FIG. 19 is a flowchart illustrating a method implemented in a communication system, in accordance with one embodiment. The communication system includes a host computer, a base station, and a UE which may be those described with reference to FIGS. 15 and 16. For simplicity of the present disclosure, only drawing references to FIG. 19 will be included in this section. In step 1900 (which may be optional), the UE receives input data provided by the host computer. Additionally or alternatively, in step 1902, the UE provides user data. In sub-step 1904 (which may be optional) of step 1900, the UE provides the user data by executing a client application. In sub-step 1906 (which may be optional) of step 1902, the UE executes a client application which provides the user data in reaction to the received input data provided by the host computer. In providing the user data, the executed client application may further consider user input received from the user. Regardless of the specific manner in which the user data was provided, the UE initiates, in sub-step 1908 (which may be optional), transmission of the user data to the host computer. In step 1910 of the method, the host computer receives the user data transmitted from the UE, in accordance with the teachings of the embodiments described throughout this disclosure.



FIG. 20 is a flowchart illustrating a method implemented in a communication system, in accordance with one embodiment. The communication system includes a host computer, a base station, and a UE which may be those described with reference to FIGS. 15 and 16. For simplicity of the present disclosure, only drawing references to FIG. 20 will be included in this section. In step 2000 (which may be optional), in accordance with the teachings of the embodiments described throughout this disclosure, the base station receives user data from the UE. In step 2002 (which may be optional), the base station initiates transmission of the received user data to the host computer. In step 2004 (which may be optional), the host computer receives the user data carried in the transmission initiated by the base station.
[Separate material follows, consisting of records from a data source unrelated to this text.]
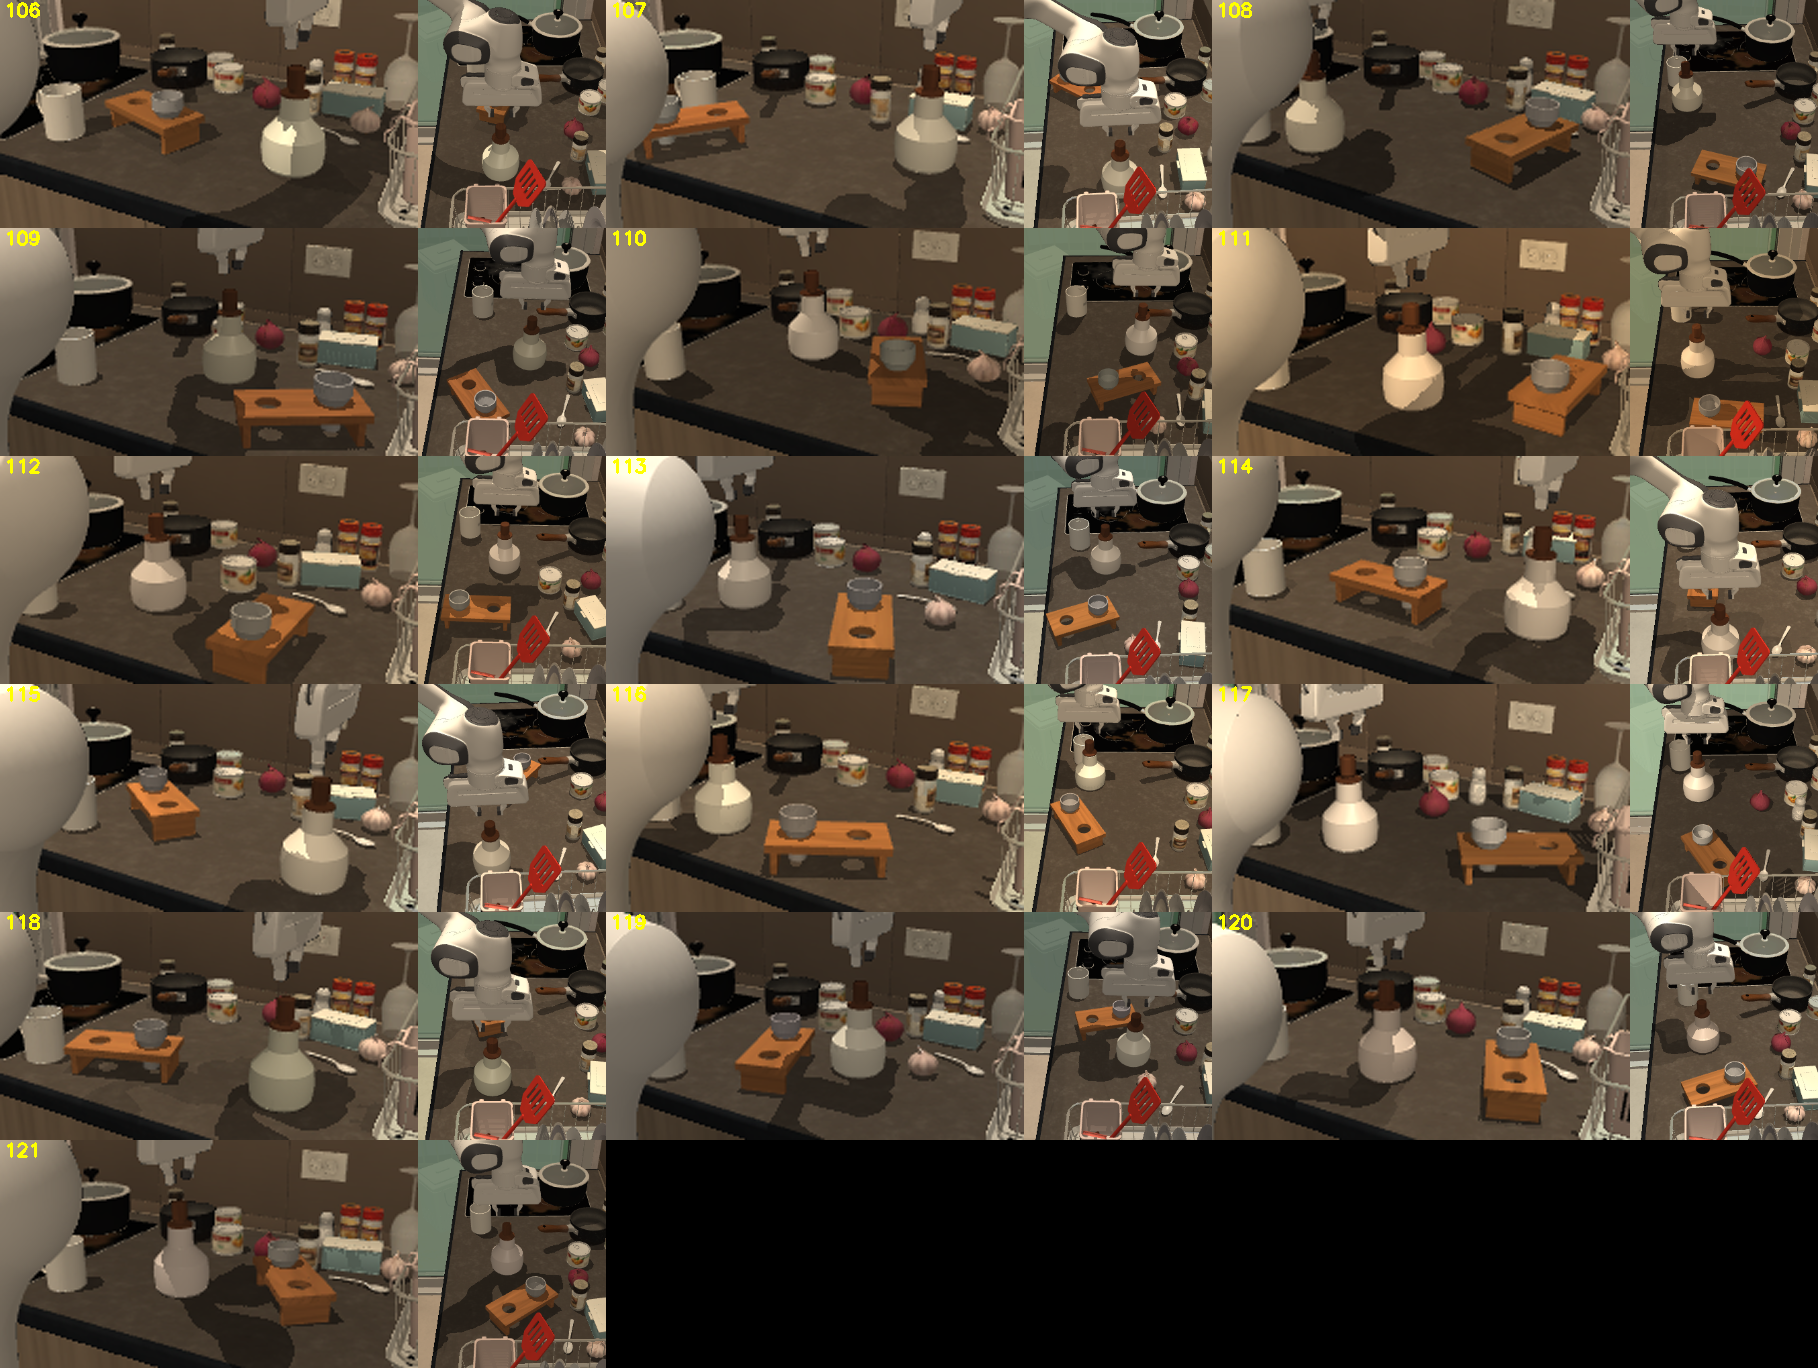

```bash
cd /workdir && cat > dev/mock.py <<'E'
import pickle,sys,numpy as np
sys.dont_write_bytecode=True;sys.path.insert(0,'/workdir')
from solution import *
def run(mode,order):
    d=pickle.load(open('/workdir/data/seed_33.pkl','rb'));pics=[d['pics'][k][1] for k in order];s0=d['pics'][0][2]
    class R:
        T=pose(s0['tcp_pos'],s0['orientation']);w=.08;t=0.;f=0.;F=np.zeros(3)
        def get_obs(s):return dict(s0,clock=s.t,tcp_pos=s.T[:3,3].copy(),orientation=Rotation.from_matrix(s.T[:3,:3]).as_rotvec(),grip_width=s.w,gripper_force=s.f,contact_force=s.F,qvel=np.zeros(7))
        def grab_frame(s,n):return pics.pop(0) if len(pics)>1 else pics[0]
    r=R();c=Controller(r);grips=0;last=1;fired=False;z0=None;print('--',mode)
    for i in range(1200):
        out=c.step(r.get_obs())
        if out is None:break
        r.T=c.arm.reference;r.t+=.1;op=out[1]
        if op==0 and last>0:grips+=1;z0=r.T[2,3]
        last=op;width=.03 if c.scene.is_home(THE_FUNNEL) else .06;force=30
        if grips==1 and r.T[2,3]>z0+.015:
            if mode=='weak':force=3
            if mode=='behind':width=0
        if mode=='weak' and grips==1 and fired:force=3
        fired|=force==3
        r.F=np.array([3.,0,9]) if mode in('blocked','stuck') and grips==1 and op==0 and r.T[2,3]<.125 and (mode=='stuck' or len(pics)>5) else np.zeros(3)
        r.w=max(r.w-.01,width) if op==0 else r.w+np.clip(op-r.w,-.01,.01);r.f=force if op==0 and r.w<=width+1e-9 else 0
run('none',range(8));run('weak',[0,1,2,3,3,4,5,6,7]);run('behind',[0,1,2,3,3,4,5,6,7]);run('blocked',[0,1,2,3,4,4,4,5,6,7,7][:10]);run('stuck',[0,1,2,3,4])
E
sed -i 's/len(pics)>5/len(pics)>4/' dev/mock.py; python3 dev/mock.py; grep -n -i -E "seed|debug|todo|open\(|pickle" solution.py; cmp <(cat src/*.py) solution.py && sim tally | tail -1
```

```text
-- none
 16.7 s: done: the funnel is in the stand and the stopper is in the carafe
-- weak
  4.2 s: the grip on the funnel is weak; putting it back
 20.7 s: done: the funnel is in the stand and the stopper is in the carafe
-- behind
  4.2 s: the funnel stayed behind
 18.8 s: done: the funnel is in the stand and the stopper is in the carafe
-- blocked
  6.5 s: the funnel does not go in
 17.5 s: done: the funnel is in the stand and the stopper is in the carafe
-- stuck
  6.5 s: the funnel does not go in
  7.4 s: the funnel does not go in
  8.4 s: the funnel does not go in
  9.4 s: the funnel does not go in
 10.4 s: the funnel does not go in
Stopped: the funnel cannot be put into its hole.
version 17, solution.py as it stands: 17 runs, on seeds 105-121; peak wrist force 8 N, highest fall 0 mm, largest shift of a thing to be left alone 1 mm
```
Any appropriate steps, methods, features, functions, or benefits disclosed herein may be performed through one or more functional units or modules of one or more virtual apparatuses. Each virtual apparatus may comprise a number of these functional units. These functional units may be implemented via processing circuitry, which may include one or more microprocessor or microcontrollers, as well as other digital hardware, which may include Digital Signal Processor (DSPs), special-purpose digital logic, and the like. The processing circuitry may be configured to execute program code stored in memory, which may include one or several types of memory such as Read Only Memory (ROM), Random Access Memory (RAM), cache memory, flash memory devices, optical storage devices, etc. Program code stored in memory includes program instructions for executing one or more telecommunications and/or data communications protocols as well as instructions for carrying out one or more of the techniques described herein. In some implementations, the processing circuitry may be used to cause the respective functional unit to perform corresponding functions according one or more embodiments of the present disclosure.


While processes in the figures may show a particular order of operations performed by certain embodiments of the present disclosure, it should be understood that such order is exemplary (e.g., alternative embodiments may perform the operations in a different order, combine certain operations, overlap certain operations, etc.).


Some exemplary embodiments of the present disclosure are as follows.


Embodiment 1: A method performed by a wireless device for dynamically switching between a flow control (FC) activated state (e.g., FC and aggregation enabled and AQM configured in PDCP SDU buffer) and an FC deactivated state (e.g., FC and aggregation disabled and AQM configured in RLC SDU buffer) is provided. The method includes determining (900) whether there is a need to trigger an FC configuration change (e.g., from the FC activated state to the FC deactivated state, or vice versa). The method also includes triggering (902) the FC configuration change in response to determining that the FC configuration change is needed.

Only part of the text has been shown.